Produces a coefficient profile plot of the coefficient paths for a fitted “glmnet” object

## S3 method for class 'glmnet'
plot(x, xvar = c("norm", "lambda", "dev"), label = FALSE, ...)
## S3 method for class 'multnet'
plot(x, xvar = c("norm", "lambda", "dev"), label = FALSE, type.coef = c("coef", "2norm"), ...)
## S3 method for class 'mrelnet'
plot(x, xvar = c("norm", "lambda", "dev"), label = FALSE, type.coef = c("coef", "2norm"), ...)

Arguments:

  • x
    • fitted “glmnet” model
  • xvar
    • What is on the X-axis. “norm” plots against the L1-norm of the coefficients, “lambda” against the log-lambda sequence, and “dev” against the percent deviance explained.
  • label
    • If TRUE, label the curves with variable sequence numbers. type.coef If type.coef=“2norm” then a single curve per variable, else if type.coef=“coef”, a coefficient plot per response
    • Other graphical parameters to plot

Details:

  • A coefficient profile plot is produced. If x is a multinomial model, a coefficient plot is produced for each class.

Examples

x=matrix(rnorm(100*20),100,20)
y=rnorm(100)
g2=sample(1:2,100,replace=TRUE)
g4=sample(1:4,100,replace=TRUE)
fit1=glmnet(x,y)
plot(fit1)
plot(fit1,xvar="lambda",label=TRUE)
fit3=glmnet(x,g4,family="multinomial")
plot(fit3,pch=19)

(5) print.glmnet

Print a summary of the glmnet path at each step along the path.

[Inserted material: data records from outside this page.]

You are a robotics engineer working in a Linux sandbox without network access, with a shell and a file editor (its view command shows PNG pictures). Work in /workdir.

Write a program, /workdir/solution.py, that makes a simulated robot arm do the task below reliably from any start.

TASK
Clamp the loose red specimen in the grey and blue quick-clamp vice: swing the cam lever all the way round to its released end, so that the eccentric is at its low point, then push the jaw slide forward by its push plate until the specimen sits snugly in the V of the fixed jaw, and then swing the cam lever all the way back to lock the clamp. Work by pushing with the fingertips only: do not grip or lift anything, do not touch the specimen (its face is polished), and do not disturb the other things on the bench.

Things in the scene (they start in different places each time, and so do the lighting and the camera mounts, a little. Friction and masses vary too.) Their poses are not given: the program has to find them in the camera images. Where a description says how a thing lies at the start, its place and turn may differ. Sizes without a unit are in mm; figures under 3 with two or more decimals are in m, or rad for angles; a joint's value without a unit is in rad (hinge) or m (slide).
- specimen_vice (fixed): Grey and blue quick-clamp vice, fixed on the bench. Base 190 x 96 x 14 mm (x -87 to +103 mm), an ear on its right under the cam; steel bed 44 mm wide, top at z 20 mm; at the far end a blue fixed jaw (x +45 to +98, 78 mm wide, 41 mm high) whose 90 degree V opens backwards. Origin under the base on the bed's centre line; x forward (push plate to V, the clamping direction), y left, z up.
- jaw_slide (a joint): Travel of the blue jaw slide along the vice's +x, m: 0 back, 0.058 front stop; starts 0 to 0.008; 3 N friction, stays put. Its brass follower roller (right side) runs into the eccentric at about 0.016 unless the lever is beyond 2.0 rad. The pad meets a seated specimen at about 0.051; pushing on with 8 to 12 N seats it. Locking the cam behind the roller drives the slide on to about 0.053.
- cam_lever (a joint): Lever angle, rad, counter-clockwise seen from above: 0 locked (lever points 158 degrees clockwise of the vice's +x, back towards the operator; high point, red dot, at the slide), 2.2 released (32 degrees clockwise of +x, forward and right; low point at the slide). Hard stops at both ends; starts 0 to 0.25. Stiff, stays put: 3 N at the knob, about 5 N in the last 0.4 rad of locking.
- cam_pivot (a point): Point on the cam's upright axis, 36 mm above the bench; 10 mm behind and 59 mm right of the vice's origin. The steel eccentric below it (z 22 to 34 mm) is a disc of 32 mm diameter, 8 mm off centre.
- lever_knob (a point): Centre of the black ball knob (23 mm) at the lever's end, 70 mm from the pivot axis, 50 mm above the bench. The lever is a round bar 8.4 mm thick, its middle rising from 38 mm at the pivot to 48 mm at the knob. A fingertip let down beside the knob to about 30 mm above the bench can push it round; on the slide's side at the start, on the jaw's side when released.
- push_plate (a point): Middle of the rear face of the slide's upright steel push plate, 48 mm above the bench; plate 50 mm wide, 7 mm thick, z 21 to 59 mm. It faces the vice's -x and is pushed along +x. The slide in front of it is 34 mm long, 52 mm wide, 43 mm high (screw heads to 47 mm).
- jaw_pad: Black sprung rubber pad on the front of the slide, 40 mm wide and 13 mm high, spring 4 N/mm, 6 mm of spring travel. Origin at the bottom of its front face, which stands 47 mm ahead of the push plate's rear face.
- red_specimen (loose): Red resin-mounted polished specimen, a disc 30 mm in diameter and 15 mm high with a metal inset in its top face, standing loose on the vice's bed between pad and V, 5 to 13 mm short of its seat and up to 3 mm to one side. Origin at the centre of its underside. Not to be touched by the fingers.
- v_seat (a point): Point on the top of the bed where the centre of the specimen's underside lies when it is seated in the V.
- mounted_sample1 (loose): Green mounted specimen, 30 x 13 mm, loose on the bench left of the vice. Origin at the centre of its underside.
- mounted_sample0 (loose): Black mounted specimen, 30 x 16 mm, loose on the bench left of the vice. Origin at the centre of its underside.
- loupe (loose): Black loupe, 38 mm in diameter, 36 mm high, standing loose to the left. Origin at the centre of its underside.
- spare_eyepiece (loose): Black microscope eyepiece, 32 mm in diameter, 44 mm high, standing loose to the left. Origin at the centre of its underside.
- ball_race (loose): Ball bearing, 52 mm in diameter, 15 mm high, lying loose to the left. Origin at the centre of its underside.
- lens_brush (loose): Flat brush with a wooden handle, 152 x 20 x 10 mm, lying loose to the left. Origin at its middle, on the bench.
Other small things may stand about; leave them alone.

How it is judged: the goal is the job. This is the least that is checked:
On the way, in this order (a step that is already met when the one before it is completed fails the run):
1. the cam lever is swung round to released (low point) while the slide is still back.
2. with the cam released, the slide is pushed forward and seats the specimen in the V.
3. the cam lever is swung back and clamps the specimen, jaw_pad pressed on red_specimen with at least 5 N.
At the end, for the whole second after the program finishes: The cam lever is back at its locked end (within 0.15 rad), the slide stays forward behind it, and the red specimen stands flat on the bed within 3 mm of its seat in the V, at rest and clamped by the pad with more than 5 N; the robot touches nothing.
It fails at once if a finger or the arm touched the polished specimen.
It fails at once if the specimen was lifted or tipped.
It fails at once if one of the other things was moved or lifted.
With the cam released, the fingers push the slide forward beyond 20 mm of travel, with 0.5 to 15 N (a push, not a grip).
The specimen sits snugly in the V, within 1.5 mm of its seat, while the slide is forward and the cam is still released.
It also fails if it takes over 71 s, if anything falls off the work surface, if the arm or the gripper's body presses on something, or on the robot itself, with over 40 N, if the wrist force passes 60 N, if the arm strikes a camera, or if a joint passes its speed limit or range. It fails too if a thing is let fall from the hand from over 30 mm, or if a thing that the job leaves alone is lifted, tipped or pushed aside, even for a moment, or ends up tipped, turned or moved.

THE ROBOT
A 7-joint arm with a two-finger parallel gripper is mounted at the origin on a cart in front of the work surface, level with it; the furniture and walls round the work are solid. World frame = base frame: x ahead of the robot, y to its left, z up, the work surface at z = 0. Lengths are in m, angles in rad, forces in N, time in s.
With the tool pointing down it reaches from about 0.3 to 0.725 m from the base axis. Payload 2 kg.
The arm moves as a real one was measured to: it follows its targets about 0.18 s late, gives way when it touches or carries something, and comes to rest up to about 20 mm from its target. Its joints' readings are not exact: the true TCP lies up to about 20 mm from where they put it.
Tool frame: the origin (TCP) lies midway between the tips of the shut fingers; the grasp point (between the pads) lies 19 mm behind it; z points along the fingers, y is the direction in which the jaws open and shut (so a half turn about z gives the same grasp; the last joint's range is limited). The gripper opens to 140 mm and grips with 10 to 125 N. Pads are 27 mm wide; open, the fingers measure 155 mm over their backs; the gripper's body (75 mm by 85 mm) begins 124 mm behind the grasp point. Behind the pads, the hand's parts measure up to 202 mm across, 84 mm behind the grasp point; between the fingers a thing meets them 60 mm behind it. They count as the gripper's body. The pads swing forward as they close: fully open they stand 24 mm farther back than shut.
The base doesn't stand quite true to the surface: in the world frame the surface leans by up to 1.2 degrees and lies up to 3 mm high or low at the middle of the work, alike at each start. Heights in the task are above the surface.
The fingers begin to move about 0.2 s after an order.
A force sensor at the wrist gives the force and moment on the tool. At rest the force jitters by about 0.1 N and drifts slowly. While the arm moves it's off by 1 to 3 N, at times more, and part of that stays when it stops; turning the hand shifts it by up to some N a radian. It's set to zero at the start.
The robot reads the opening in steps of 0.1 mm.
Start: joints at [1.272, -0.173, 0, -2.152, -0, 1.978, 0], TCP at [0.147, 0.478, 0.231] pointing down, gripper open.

## S3 method for class 'glmnet'
print(x, digits = max(3, getOption("digits") - 3), ...)

Arguments:

  • x
    • fitted glmnet object
  • digits
    • significant digits in printout
    • additional print arguments

Details:

  • The call that produced the object x is printed, followed by a three-column matrix with columns Df, %dev and Lambda.
    • Df is the number of nonzero coefficients (Df is a reasonable name only for lasso fits).
    • %dev is the percent deviance explained (relative to the null deviance).

Example:

x = matrix(rnorm(100*20), 100, 20)
y = rnorm(100)
fit1 = glmnet(x, y)
print(fit1)

(6) coef.glmnet

## S3 method for class 'glmnet'
coef(object, 
     s = NULL, 
     exact = FALSE, 
     ...)

Arguments:

  • object
    • Fitted “glmnet” model object.
  • s
    • Value(s) of the penalty parameter lambda at which predictions are required.
    • Default is the entire sequence used to create the model.
  • exact
    • If exact=TRUE, and predictions are to made at values of s not included in the original fit, these values of s are merged with object$lambda, and the model is refit before predictions are made.
    • If exact=FALSE (default), then the predict function uses linear interpolation to make predictions for values of s that do not coincide with those used in the fitting algorithm. Note that exact=TRUE is fragile when used inside a nested sequence of function calls. predict.glmnet() needs to update the model, and expects the data used to create it to be around.
    • Not used. Other arguments to predict.